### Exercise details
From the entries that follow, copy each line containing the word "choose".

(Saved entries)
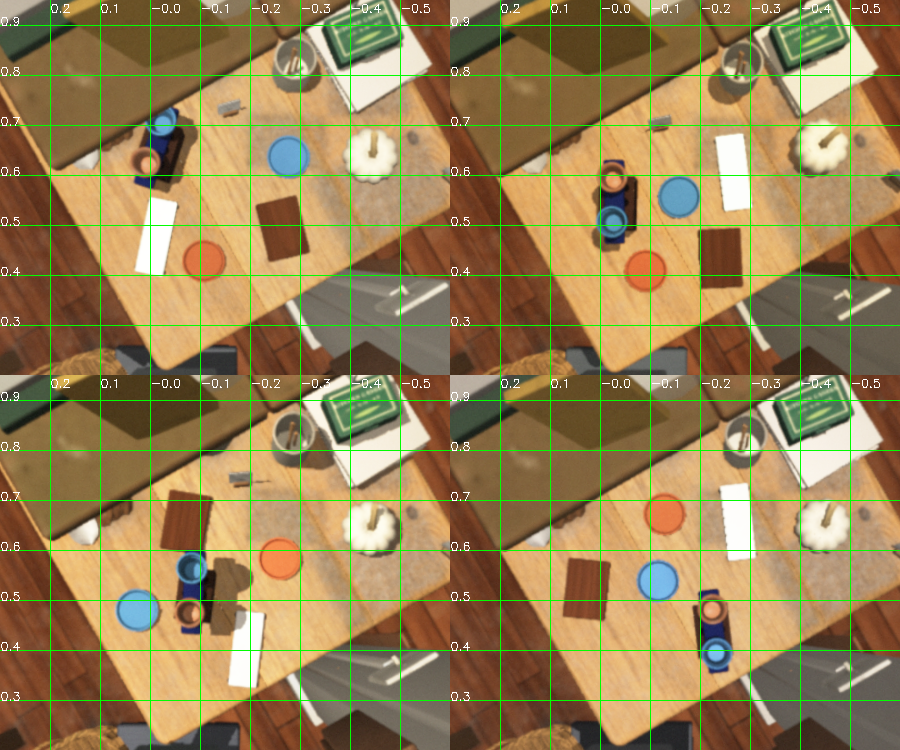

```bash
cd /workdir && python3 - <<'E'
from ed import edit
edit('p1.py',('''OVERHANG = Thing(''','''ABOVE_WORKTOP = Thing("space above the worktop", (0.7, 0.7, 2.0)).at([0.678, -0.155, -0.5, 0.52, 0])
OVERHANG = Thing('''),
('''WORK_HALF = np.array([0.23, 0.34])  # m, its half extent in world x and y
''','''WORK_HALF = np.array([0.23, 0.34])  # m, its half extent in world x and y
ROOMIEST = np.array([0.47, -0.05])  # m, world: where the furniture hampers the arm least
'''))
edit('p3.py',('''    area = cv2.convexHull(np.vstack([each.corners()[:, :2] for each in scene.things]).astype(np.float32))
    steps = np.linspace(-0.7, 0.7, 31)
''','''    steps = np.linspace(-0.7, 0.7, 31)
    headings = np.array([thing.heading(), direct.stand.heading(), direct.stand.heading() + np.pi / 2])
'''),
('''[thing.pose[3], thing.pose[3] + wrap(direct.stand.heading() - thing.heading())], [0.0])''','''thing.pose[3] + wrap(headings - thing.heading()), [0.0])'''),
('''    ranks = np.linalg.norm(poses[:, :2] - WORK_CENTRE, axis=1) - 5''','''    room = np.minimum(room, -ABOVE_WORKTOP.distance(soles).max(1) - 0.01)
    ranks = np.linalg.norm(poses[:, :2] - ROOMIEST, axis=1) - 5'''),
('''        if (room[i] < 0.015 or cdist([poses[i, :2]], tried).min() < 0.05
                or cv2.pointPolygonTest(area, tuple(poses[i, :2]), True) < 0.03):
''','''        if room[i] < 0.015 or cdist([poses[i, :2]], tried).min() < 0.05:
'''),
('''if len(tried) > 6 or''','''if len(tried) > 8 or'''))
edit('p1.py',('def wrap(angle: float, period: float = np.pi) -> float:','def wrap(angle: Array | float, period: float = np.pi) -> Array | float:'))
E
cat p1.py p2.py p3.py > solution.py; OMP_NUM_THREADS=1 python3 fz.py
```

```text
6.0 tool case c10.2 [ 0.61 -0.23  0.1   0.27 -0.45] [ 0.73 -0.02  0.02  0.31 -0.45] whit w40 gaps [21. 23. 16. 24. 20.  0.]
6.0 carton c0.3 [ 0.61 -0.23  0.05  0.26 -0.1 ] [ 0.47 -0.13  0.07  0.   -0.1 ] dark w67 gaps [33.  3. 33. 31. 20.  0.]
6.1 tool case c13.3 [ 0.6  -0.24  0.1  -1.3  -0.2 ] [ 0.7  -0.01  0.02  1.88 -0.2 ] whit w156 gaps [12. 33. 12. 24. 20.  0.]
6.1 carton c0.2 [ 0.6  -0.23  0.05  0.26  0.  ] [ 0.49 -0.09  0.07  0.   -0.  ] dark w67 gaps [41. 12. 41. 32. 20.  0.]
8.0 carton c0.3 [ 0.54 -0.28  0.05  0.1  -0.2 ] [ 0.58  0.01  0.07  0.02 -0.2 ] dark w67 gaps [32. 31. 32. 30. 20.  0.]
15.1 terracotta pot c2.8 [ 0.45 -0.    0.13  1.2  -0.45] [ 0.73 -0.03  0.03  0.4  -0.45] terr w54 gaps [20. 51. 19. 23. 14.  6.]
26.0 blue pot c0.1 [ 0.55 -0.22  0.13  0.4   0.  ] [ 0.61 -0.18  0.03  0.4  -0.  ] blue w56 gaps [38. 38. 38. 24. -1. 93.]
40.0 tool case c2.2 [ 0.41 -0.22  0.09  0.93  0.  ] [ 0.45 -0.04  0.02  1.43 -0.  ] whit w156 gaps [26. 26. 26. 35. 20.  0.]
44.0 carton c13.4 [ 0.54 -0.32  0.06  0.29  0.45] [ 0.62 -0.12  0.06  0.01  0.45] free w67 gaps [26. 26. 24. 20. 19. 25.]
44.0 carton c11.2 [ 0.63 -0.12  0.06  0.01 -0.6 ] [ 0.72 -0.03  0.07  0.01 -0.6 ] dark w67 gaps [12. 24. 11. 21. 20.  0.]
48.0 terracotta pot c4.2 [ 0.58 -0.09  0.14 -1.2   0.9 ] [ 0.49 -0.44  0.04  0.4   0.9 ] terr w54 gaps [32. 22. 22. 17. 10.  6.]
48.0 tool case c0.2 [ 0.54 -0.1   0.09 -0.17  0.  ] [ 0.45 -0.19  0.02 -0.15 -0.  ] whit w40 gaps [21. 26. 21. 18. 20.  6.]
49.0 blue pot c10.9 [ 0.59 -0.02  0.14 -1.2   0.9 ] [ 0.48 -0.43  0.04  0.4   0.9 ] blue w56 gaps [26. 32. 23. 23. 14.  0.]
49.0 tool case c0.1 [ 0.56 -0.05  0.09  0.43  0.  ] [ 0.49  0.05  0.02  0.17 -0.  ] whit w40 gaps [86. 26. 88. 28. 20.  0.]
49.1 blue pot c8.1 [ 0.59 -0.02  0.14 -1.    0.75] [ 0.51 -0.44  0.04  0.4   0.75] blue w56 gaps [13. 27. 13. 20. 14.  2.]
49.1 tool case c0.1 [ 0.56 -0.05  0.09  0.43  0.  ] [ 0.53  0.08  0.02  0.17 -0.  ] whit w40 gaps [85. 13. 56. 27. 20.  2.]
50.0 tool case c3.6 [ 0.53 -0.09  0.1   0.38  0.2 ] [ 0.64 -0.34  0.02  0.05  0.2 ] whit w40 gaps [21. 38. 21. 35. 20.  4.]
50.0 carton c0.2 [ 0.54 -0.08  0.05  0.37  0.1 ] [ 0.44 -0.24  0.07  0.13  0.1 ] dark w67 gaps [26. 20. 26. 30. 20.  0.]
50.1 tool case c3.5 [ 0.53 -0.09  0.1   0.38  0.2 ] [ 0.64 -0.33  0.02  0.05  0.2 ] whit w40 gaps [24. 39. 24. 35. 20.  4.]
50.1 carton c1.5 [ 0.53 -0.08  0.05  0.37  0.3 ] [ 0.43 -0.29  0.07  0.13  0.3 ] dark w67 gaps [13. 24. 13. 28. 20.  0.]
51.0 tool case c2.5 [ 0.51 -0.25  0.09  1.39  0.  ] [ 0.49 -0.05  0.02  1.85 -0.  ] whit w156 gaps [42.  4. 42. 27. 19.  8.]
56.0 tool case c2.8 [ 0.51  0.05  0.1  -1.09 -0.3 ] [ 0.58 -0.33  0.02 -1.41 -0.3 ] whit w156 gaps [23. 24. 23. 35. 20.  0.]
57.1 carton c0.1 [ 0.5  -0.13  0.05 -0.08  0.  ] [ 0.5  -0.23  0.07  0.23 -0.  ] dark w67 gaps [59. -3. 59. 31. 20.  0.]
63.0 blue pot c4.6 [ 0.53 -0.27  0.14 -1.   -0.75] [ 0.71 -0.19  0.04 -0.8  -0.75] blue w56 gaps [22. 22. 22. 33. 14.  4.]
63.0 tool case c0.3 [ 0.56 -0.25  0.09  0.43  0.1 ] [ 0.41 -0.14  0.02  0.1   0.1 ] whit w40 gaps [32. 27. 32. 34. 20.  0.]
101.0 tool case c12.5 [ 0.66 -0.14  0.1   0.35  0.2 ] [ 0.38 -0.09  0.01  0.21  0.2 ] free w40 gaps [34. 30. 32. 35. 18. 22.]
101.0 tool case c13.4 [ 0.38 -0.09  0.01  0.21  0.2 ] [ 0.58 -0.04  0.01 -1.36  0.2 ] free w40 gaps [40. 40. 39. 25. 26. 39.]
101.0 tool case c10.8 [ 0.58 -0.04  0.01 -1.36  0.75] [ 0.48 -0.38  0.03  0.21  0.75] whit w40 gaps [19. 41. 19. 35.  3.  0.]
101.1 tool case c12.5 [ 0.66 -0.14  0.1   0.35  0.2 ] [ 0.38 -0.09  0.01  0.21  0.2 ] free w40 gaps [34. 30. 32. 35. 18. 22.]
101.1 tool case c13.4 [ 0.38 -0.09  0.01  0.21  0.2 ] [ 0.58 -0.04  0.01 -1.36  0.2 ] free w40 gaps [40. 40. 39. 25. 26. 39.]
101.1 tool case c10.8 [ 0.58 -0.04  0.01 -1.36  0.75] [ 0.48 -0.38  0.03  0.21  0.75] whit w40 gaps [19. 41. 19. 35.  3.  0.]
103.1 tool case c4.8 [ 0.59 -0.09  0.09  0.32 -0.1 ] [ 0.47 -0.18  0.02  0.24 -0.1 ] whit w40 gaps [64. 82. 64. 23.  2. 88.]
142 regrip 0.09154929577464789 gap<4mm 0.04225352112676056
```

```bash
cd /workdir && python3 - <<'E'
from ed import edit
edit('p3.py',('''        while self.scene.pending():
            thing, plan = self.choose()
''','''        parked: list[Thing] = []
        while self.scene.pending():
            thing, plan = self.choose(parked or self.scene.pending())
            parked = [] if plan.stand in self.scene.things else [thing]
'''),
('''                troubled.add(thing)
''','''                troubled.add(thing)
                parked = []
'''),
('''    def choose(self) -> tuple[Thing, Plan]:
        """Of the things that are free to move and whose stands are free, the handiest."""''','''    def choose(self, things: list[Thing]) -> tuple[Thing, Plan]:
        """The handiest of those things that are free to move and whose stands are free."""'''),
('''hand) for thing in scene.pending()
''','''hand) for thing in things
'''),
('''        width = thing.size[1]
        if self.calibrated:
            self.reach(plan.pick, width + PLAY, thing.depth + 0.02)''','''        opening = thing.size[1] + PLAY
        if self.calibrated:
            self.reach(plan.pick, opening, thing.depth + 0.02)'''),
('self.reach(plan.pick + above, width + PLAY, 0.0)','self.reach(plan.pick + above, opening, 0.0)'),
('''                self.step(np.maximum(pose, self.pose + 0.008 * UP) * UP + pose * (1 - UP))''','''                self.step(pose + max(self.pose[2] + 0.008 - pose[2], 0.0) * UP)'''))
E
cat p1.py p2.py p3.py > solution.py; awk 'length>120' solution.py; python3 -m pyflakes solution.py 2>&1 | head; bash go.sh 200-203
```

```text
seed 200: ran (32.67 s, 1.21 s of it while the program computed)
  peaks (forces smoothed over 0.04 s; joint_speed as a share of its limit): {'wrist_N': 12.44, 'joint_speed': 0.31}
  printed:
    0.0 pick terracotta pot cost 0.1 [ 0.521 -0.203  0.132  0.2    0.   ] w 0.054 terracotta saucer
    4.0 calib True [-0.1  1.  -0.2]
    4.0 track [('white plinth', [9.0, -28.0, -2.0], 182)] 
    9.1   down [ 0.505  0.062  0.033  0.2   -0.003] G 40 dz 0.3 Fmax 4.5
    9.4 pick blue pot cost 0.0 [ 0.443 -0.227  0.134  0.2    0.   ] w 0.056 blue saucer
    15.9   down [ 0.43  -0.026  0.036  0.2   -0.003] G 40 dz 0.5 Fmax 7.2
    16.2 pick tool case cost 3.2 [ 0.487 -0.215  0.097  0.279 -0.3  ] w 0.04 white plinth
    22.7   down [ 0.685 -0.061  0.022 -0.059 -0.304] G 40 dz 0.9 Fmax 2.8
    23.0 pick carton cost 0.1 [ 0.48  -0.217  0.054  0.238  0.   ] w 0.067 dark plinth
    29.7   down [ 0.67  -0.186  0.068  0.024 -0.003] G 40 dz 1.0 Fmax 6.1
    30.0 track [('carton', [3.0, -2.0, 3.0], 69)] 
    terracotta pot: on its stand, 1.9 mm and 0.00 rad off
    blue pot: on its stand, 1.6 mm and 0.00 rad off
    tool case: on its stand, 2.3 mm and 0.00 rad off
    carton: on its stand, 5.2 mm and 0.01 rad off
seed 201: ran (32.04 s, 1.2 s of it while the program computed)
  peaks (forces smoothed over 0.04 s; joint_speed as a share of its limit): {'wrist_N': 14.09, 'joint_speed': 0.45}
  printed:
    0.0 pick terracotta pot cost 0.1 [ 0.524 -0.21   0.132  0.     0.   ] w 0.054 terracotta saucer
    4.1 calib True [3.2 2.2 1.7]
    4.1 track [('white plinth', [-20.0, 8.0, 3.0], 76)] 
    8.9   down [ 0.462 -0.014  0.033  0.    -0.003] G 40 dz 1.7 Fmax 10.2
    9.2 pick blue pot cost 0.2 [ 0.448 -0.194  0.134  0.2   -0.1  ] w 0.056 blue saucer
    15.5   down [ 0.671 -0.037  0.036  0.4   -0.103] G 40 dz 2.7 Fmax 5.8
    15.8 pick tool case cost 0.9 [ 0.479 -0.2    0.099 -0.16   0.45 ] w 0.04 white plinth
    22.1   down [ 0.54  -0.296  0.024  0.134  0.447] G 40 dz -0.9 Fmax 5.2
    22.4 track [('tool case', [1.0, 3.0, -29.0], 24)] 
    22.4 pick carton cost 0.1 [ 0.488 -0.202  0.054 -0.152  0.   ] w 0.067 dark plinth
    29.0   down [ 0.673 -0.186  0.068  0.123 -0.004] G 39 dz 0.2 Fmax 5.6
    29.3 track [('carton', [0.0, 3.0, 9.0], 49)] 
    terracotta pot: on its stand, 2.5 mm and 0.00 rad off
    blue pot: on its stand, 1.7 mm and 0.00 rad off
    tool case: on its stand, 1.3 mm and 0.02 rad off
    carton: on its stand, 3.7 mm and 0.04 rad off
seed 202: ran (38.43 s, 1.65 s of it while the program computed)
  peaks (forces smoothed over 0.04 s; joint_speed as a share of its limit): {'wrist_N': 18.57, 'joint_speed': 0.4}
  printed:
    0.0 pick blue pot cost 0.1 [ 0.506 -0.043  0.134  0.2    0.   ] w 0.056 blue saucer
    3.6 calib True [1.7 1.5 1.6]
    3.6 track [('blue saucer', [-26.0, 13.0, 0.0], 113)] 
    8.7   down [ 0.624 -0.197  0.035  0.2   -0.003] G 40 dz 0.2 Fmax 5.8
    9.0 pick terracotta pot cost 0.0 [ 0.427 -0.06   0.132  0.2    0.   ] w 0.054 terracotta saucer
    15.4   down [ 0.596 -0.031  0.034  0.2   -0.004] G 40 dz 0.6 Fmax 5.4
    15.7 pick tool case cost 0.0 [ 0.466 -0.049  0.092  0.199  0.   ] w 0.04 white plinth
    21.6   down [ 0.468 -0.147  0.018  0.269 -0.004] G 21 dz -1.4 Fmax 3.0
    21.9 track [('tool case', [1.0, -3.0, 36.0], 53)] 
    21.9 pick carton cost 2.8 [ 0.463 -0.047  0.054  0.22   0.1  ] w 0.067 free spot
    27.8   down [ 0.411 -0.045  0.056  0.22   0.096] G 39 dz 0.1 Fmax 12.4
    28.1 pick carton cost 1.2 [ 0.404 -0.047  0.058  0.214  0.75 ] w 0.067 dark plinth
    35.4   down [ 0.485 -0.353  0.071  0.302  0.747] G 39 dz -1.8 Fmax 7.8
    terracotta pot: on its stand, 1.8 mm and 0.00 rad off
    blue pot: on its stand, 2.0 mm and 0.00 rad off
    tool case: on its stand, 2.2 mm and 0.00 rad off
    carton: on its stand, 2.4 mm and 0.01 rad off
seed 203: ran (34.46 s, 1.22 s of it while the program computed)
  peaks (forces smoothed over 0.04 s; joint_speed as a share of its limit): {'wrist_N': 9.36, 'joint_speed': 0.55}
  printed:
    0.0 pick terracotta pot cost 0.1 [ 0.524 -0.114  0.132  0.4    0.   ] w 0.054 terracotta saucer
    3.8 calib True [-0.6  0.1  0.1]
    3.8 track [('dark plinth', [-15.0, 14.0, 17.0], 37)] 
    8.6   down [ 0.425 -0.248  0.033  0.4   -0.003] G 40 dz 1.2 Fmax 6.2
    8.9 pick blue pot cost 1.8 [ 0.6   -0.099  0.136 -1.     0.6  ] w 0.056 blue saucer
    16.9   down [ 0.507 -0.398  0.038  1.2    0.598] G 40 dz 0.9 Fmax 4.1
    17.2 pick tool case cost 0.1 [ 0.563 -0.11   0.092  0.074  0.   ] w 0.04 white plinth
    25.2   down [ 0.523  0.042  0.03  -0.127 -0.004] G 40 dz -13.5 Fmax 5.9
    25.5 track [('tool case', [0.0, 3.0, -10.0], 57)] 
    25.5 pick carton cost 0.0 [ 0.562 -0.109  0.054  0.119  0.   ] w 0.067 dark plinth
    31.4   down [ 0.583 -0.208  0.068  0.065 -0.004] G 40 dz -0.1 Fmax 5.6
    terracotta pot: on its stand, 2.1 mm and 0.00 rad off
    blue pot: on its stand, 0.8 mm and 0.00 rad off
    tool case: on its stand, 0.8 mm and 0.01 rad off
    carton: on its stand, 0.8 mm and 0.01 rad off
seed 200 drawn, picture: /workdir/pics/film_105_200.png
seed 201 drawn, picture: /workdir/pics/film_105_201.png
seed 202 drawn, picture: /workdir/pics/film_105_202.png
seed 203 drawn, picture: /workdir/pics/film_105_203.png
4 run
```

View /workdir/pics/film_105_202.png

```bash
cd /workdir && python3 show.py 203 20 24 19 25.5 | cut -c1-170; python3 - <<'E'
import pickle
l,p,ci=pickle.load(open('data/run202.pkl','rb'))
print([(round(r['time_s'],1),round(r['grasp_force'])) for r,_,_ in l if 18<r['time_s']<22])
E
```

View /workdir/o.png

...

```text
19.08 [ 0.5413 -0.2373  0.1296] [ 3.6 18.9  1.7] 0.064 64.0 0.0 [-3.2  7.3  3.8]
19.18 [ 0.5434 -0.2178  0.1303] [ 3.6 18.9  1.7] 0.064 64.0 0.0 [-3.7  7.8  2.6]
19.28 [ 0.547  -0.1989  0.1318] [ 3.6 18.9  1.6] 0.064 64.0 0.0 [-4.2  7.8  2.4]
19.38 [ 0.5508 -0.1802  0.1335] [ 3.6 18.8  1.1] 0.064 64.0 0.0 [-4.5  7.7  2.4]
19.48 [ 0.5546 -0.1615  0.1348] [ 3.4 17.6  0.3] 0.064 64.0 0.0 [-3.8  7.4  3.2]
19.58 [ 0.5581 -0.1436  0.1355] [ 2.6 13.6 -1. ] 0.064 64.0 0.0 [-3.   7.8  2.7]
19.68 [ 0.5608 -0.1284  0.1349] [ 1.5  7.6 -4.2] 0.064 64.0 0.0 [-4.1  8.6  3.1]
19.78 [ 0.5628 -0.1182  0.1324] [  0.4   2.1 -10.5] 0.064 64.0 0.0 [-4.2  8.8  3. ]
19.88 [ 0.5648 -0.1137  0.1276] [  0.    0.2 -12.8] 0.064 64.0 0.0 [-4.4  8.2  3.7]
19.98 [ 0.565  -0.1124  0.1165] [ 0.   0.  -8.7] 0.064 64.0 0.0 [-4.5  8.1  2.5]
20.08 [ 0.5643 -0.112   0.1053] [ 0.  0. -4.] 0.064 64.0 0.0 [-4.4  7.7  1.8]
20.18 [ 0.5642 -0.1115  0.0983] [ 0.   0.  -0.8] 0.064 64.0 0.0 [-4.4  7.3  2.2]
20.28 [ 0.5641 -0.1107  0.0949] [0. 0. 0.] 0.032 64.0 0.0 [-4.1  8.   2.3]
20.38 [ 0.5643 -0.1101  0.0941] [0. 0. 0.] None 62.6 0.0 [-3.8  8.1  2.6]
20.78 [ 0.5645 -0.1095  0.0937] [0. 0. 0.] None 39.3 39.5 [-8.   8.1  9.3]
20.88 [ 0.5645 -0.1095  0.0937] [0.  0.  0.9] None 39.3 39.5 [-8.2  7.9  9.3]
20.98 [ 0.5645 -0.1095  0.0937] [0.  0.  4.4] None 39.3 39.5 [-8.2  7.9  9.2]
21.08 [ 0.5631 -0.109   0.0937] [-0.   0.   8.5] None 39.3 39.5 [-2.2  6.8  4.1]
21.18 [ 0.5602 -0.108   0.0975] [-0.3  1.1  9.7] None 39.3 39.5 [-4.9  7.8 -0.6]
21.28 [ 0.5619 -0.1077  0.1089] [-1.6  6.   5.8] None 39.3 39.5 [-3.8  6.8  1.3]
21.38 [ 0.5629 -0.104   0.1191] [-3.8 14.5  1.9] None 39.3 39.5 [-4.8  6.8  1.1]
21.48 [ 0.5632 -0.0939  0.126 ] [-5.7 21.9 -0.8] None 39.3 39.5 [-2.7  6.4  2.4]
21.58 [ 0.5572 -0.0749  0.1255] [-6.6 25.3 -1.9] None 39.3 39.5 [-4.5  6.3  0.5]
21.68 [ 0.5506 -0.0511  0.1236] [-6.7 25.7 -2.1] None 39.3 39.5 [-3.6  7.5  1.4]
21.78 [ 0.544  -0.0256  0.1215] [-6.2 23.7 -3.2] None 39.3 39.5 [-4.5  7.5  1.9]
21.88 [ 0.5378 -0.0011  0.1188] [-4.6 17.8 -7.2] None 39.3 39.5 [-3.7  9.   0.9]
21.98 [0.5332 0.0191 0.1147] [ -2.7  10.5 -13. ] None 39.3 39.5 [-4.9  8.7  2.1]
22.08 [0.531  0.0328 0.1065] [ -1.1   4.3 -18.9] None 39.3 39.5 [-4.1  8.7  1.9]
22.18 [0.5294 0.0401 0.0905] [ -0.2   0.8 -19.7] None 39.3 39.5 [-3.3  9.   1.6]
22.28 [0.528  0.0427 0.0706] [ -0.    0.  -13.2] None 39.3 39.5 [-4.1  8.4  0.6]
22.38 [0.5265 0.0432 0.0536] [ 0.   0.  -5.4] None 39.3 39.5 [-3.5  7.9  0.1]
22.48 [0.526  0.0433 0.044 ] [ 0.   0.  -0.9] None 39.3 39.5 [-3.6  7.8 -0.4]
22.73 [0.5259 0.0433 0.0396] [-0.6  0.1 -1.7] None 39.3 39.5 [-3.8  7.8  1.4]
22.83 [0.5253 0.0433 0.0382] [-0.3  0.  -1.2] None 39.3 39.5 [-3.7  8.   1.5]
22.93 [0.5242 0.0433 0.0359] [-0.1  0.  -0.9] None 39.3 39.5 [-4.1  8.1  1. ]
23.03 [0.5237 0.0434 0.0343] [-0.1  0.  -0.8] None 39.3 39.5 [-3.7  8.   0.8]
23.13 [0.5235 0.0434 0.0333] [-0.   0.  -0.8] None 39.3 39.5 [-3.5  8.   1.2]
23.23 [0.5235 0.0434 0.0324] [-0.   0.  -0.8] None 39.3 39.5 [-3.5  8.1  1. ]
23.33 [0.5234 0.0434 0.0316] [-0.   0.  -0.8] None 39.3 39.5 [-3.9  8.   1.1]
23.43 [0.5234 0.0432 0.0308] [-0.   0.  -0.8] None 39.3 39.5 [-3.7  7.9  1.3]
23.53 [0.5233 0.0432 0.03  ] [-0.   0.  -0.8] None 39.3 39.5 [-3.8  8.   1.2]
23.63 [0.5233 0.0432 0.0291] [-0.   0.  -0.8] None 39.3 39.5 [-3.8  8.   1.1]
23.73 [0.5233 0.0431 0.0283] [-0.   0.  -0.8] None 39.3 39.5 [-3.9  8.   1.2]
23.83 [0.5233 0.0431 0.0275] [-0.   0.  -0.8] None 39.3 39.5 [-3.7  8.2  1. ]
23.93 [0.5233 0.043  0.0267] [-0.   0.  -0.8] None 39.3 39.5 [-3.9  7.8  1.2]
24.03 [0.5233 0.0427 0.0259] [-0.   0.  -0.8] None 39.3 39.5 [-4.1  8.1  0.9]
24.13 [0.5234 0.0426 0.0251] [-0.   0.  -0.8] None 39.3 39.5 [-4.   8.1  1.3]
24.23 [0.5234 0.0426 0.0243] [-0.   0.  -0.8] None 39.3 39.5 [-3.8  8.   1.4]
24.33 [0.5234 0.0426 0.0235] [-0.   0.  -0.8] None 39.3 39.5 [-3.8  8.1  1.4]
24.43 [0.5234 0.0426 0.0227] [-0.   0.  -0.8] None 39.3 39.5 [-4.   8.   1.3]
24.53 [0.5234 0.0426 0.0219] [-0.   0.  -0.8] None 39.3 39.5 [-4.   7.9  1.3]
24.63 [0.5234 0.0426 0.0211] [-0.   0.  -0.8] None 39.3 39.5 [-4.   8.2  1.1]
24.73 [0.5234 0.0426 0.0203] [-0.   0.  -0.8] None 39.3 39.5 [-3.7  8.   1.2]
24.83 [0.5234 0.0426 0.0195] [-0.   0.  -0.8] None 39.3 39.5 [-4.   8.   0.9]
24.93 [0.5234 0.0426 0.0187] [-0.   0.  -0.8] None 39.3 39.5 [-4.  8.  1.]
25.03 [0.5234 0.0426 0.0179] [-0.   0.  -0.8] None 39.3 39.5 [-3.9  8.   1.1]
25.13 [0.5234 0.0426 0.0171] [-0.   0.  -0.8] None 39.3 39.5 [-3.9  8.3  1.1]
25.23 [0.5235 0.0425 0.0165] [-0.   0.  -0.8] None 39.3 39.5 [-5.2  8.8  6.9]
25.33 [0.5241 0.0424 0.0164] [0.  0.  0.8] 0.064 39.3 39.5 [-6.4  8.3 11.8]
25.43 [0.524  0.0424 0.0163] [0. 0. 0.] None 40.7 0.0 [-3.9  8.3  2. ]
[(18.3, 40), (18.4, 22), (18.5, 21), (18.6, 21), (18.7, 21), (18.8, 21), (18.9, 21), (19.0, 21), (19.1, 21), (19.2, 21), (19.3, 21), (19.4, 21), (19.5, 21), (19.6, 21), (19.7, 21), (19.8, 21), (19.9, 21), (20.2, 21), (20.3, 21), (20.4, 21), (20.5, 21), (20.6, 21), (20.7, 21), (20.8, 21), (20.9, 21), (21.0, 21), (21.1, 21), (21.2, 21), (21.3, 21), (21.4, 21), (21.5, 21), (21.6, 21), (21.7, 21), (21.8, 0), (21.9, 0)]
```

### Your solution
            thing, plan = self.choose()
            thing, plan = self.choose(parked or self.scene.pending())
('''    def choose(self) -> tuple[Thing, Plan]:
        """Of the things that are free to move and whose stands are free, the handiest."""''','''    def choose(self, things: list[Thing]) -> tuple[Thing, Plan]:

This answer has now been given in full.